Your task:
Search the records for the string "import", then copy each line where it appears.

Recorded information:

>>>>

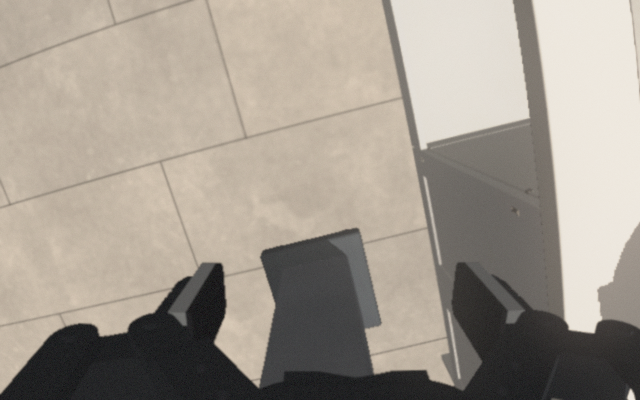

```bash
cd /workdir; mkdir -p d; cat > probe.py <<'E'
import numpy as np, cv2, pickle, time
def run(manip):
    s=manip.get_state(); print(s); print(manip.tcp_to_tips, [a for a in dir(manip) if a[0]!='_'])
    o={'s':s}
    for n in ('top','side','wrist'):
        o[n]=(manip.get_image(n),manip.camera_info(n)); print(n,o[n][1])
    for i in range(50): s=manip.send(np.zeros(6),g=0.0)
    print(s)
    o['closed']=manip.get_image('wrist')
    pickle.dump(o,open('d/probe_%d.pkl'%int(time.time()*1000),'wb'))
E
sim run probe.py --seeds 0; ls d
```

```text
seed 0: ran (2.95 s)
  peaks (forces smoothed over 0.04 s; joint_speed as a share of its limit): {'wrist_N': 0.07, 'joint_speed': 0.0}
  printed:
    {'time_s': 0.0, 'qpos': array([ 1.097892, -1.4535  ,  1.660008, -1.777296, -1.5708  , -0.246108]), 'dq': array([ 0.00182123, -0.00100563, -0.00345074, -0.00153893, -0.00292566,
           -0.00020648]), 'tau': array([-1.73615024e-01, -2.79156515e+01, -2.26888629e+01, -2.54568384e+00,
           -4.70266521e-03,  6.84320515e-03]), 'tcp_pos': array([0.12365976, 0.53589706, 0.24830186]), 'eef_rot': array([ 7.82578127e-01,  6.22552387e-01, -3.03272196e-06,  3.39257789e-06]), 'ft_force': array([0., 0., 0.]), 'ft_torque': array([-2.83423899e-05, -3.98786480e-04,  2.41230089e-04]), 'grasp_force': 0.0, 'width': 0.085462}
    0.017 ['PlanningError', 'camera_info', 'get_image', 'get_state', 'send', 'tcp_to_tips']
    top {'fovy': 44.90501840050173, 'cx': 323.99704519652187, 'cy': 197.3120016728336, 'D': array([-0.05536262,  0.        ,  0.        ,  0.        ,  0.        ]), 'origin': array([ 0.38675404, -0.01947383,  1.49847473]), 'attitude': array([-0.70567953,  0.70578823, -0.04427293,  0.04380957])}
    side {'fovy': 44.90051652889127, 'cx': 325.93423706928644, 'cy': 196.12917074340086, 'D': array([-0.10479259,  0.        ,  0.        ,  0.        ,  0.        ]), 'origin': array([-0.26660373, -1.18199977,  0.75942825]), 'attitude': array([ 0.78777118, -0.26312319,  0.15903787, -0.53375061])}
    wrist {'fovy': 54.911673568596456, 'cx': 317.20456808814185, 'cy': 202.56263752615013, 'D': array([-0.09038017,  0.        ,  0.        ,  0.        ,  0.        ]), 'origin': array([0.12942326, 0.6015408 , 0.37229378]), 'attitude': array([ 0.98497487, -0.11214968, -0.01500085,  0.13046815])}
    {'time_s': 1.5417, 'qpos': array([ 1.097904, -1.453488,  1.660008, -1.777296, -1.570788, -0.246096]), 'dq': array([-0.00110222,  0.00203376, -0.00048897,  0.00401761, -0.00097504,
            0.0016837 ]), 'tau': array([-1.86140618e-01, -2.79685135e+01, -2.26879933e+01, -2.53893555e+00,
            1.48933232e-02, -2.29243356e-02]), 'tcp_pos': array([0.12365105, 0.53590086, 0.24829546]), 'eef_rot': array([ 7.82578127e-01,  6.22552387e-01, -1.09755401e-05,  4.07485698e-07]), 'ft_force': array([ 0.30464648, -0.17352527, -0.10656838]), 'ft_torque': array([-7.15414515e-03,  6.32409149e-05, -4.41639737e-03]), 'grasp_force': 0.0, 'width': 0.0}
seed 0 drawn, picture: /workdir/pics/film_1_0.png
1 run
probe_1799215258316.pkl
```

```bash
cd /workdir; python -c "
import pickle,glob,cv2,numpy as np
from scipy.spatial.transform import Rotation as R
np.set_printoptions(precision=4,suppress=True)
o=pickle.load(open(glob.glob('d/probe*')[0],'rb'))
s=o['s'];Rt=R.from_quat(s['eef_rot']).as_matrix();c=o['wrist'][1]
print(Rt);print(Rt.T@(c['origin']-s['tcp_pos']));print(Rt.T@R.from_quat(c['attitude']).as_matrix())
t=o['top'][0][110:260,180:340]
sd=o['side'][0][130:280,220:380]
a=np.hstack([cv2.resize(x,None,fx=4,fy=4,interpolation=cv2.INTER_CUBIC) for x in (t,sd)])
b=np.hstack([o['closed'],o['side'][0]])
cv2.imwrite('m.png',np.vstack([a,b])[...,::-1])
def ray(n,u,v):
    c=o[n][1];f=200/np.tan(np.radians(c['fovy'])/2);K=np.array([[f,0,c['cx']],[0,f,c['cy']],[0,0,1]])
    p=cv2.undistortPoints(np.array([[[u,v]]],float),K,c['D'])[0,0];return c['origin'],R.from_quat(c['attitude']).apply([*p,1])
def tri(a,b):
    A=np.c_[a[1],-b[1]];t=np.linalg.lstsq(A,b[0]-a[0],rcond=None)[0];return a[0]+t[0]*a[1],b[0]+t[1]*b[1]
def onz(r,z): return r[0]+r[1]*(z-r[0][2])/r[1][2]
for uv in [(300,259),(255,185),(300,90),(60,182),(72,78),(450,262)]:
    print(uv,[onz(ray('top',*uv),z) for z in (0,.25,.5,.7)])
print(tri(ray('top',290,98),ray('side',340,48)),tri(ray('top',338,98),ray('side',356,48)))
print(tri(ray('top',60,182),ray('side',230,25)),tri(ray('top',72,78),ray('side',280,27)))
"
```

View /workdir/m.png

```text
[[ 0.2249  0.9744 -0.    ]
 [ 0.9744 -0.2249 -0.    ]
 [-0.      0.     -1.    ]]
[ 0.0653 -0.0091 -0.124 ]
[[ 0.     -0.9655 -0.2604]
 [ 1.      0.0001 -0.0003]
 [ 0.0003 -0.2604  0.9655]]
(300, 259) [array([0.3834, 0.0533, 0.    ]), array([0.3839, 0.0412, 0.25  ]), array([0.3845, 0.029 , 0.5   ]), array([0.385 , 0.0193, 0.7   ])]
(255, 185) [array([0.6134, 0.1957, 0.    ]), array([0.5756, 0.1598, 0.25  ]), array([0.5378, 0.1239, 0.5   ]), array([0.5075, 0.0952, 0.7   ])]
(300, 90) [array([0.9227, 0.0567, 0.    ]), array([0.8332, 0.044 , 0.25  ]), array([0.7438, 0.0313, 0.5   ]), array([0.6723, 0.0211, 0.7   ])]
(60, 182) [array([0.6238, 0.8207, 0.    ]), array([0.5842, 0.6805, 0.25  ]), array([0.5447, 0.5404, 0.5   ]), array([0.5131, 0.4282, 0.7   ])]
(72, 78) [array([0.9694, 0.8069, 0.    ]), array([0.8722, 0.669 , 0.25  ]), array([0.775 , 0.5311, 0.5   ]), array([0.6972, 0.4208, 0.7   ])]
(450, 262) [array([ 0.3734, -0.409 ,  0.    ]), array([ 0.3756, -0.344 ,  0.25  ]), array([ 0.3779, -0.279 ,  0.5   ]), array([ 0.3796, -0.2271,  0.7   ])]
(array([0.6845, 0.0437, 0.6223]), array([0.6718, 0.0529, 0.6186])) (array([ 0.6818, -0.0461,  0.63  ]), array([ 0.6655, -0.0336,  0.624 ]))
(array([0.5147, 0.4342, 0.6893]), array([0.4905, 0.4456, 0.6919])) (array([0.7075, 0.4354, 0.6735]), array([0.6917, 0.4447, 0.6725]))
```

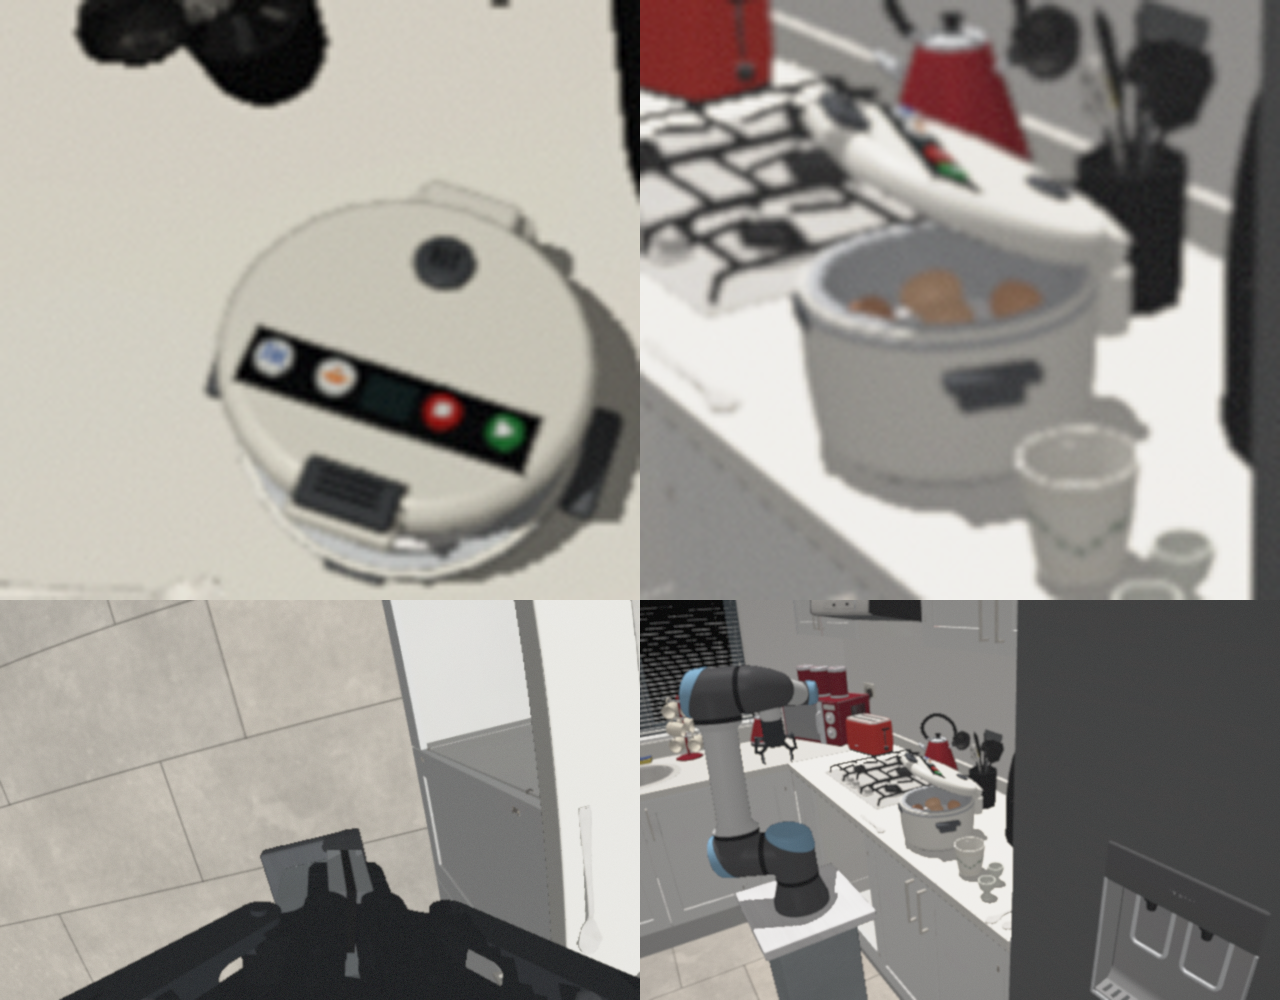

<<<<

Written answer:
import numpy as np, cv2, pickle, time
import pickle,glob,cv2,numpy as np
from scipy.spatial.transform import Rotation as R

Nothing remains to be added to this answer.